Small business hiring and firing has nothing to do with the top marginal income tax rates. It has to do with demand. A tax regime that shrinks the economy through “austerity,” (cutting vital services and holding back investment in public infrastructure) hurts demand much more than giving Paris Hilton a tax cut helps demand. I was fortunate to be able to go to the White House last spring as a part of the ASBC small and sustainable business summit and informing the administration in one voice that tax cuts hurt small business was a major agenda item. Small business people like myself view government as a kind of silent partner in our business that provides fire and police protection, roads, bridges, schools, and to act as a kind of referee to make sure there is a level playing field. Do we want to make sure we are getting a good return on investment for our tax dollars? Of Course. Do we think the government is some evil, greedy beast that needs to be “drowned” in a bathtub ? No legitimate business person, small or large, thinks that.

When the GOP cries “small business” they aren’t even talking about small business in any conventional sense of the term.

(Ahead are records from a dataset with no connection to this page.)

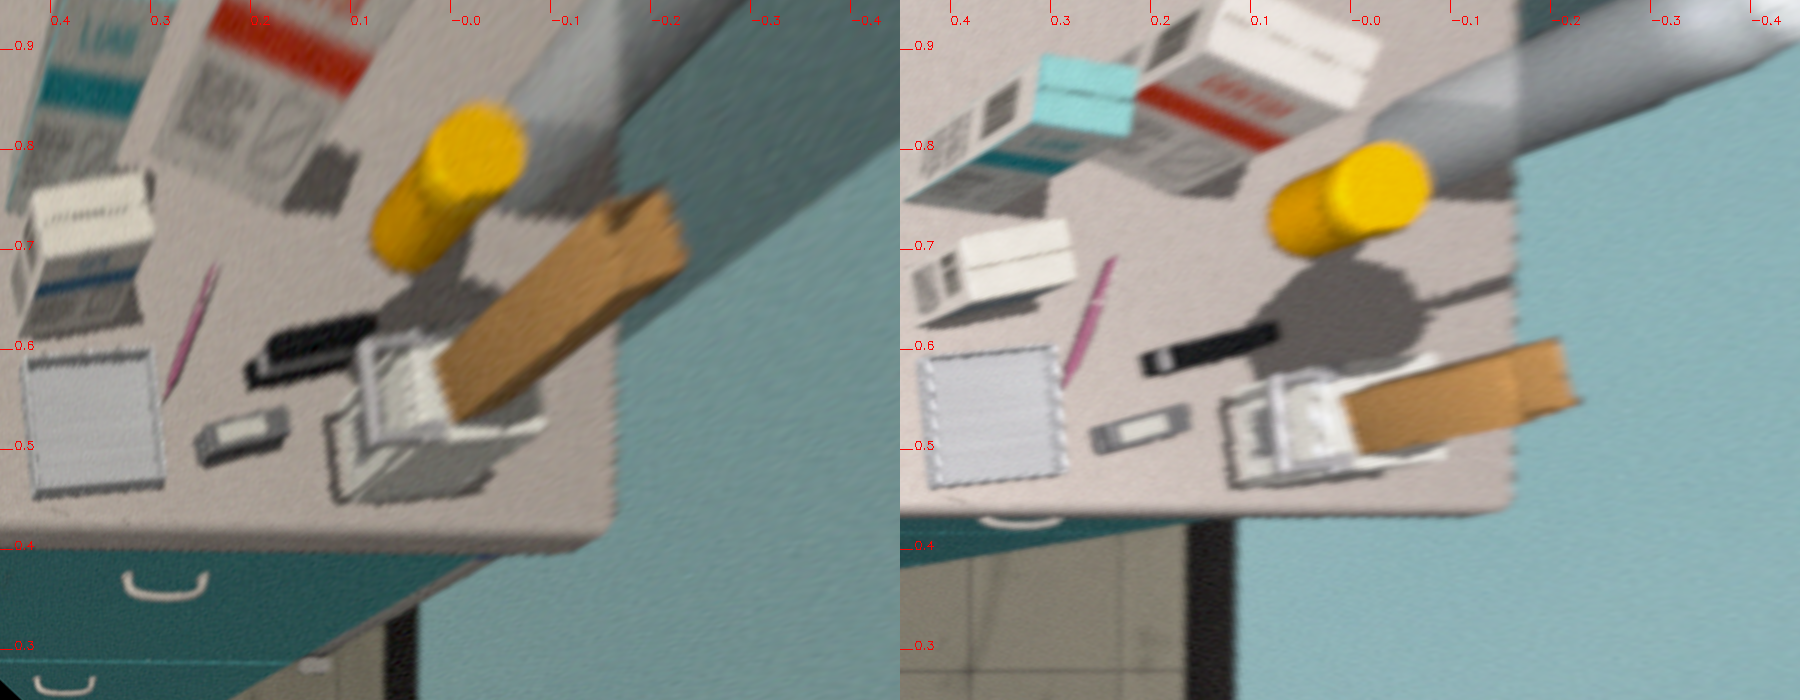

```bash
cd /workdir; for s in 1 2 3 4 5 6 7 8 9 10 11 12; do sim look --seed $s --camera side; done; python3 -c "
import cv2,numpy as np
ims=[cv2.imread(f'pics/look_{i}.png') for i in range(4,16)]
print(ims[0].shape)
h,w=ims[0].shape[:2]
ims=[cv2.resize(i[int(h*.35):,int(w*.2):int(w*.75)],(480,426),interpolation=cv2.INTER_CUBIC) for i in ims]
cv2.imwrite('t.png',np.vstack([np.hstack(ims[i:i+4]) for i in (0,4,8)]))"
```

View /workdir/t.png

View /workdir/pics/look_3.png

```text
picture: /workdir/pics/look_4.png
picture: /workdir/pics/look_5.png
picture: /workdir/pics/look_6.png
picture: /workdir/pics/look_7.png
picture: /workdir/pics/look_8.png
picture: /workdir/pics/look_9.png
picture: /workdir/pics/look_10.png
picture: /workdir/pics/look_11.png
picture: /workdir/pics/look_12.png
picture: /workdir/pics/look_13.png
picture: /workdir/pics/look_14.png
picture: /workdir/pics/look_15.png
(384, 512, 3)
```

They are talking about any “pass through entity.” So lobbying firms that take in hundreds of millions of dollars a year, hedge fund managers and even giant Agra-business concerns like Cargill, are “small business” according to John Boehner because they are “S corp” which means the profits pass through the company and are taxed on the shareholder level.

And that brings up another part of this Republican fallacy about “small business” being hurt. It is the PROFITS that get taxes, not the revenues. Taxes are paid or not paid long after hiring and firing decision have been made. I suppose it would be possible for wingnut business people to intentionally make bad business decisions in order to avoid paying taxes, but they wouldn’t be in business too long. For the bulk S corp filers it would be impossible for taxes to “kill jobs” because the very fact that they are paying taxes means that their business was profitable. If anything, low tax rates incentivize wealthier business people to NOT invest in growing their business.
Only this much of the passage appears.